Перед зажмуренными глазами Корчиньского засияла восьмизначная цифра, пылающая, как божественные письмена. Его голосовые связки напряглись, чтобы выразить согласие. Тогда, массируя горло, Корчиньский открыл глаза и посмотрел на маленький красно-белый флажок, стоящий на углу стола. Как только увеличенная копия этого флага появится в кабинете Корчиньского, двадцать и даже сорок миллионов долларов перестанут ему казаться такой уж внушительной суммой. Не придется ни воровать, ни жульничать, ни брать взяток… Деньги появятся сами собой и к концу президентского срока их будет на различных счетах столько, что всех не сосчитать. В минуты откровенности Стас много рассуждал на эту тему. Всевозможные фонды и организации прямо-таки горели желанием перечислить польскому президенту миллиончик-другой. Просто так, без всяких конкретных обязательств, за хорошее расположение и пустяковые знаки внимания.

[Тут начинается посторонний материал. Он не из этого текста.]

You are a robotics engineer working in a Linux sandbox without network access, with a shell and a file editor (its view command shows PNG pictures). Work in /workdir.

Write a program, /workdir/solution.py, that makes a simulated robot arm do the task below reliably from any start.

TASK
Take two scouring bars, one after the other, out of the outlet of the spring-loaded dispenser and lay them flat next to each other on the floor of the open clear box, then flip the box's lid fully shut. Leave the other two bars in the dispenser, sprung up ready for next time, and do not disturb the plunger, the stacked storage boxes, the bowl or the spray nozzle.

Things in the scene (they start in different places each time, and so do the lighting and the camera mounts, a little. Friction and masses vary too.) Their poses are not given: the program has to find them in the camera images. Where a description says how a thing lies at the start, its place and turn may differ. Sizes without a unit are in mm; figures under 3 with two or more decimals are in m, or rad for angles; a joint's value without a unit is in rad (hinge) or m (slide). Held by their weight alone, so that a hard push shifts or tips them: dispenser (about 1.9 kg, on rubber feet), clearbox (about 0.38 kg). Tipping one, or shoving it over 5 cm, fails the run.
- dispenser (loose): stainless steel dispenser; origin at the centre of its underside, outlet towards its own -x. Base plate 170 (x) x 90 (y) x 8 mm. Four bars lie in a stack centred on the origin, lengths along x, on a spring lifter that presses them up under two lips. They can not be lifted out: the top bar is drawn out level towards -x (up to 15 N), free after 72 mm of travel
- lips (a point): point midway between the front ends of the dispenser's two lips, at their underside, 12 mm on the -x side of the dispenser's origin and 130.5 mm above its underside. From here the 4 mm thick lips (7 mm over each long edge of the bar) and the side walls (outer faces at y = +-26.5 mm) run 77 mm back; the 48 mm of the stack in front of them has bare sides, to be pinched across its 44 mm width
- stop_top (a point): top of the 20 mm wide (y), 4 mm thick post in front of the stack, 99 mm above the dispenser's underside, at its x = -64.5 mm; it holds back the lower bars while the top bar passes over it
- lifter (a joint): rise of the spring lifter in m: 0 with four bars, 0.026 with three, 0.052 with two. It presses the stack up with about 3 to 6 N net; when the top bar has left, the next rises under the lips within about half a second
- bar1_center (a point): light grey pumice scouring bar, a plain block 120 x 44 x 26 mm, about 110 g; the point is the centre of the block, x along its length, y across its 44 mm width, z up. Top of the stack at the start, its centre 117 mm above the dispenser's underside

– У вас, у русских, – заговорил Корчиньский, облизывая пересохшие губы, – есть одна поговорка, которая мне нравится. Лучше журавль в руках, чем синица в небе.

– Наоборот, – поправил Астафьев. – Журавль в небе, а синица в руках.

– Пусть так. Смысл от этого не меняется?

– Назовите сумму сами, Мирослав. Я уверен, что мы изыщем возможности отблагодарить вас по достоинству.

– Поскольку это для вас столь важно, – сказал Корчиньский, – то я обещаю отложить пресс-конференцию до завтра. Если вы успеете найти виновных и экстрадировать их в Польшу, что ж, так тому и быть. Таким образом, у вас в распоряжении сутки. Причем совершенно бесплатно, заметьте. Я дарю вам эти двадцать четыре часа, Анатолий. Просто так, даром, из симпатии к вам. Кроме того, по-моему, в небольшой компенсации сейчас нуждаетесь вы, а не я.

Из горла Астафьева вырвался невнятный протестующий звук. Страдая от того, что приходится обращаться к Корчиньскому с новой просьбой, он спросил, возможно ли срочно получить копию фильма.

– Возможно, – ответил Мирослав. – Присылайте кого-нибудь из посольства, хотя… – Выдержав паузу, Корчиньский невинно осведомился: – Неужели у президента России нет фильма, из-за которого ему и его стране грозят крупные неприятности?

Издав смешок, он положил трубку.

– Связь закончена, товарищ президент, – промямлил переводчик. – Он с вами даже не попрощался.

– Как ваша фамилия? – холодно спросил Астафьев, на щеках которого расцветали красные пятна, похожие на следы от пощечин.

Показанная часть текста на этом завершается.